They put up with inhumane levels of traffic and congestion, which affects the health and livability of their neighborhoods."
Dave Synder, transportation policy director for SPUR (San Francisco Planning and Urban Research Association), said he believes the regressive tax argument is a misleading attack.
"The truth is, that without the revenues this program will bring, the MTA will have to cut service for poor people, not increase service to meet increased demand for people who can no longer afford to drive," Synder told us.
But several local business groups are claiming that San Francisco doesn't have a congestion problem compared to European cities.
Ken Cleveland of San Francisco's Building Owners and Managers Association, said he believes that reports of congestion in San Francisco "are more hype than reality.
"We have no problem compared to London, Rome, and Stockholm," Cleveland said. "Congestion fees may work when you have a huge city with millions of people crammed in, like in London, Manhattan, Rome, but not in San Francisco."
Cleveland urged a hard look at what this increase means for people who drive now. " Fees of $160 a month would be "a real hit" on the middle and working classes, he said.
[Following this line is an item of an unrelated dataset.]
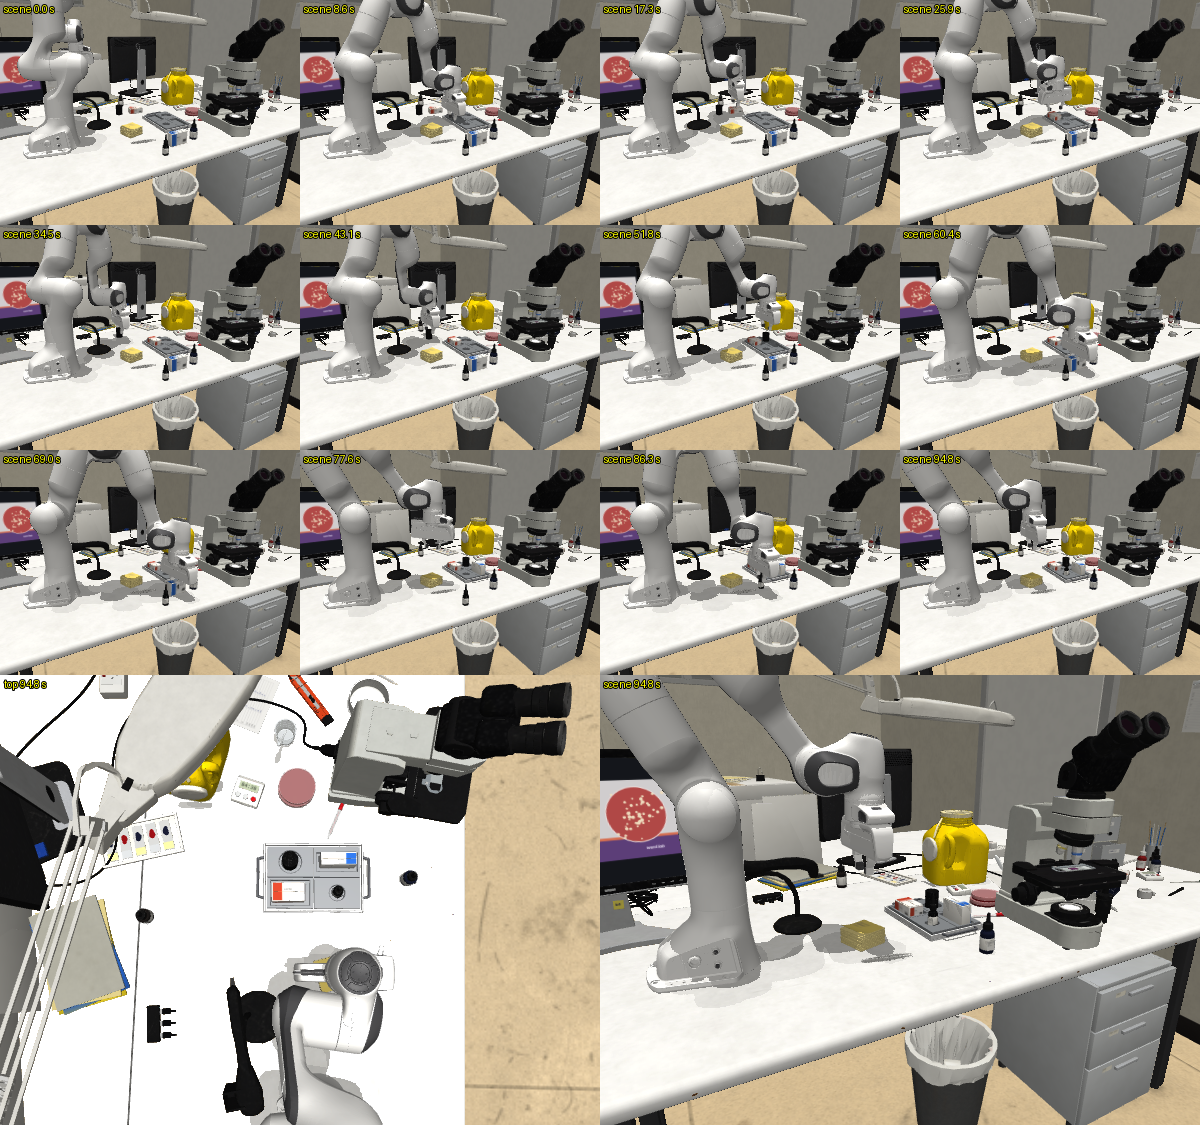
Jim Lazarus of the San Francisco Chamber of Commerce said he opposed a local cordon, but supports a regional congestion pricing program. "Look out the window at 10.45 a.m., and you'll see that there is no congestion on Montgomery and Pine," Lazarus told us, noting that unlike London, which covers 600 square miles, San Francisco only has a 49-square-mile footprint.
"If you decide not to go into downtown London, the odds are your taxes, jobs, and revenues will still go into London's coffers," he said. "That's not the case in San Francisco. So from a small business point of view, it doesn't make sense."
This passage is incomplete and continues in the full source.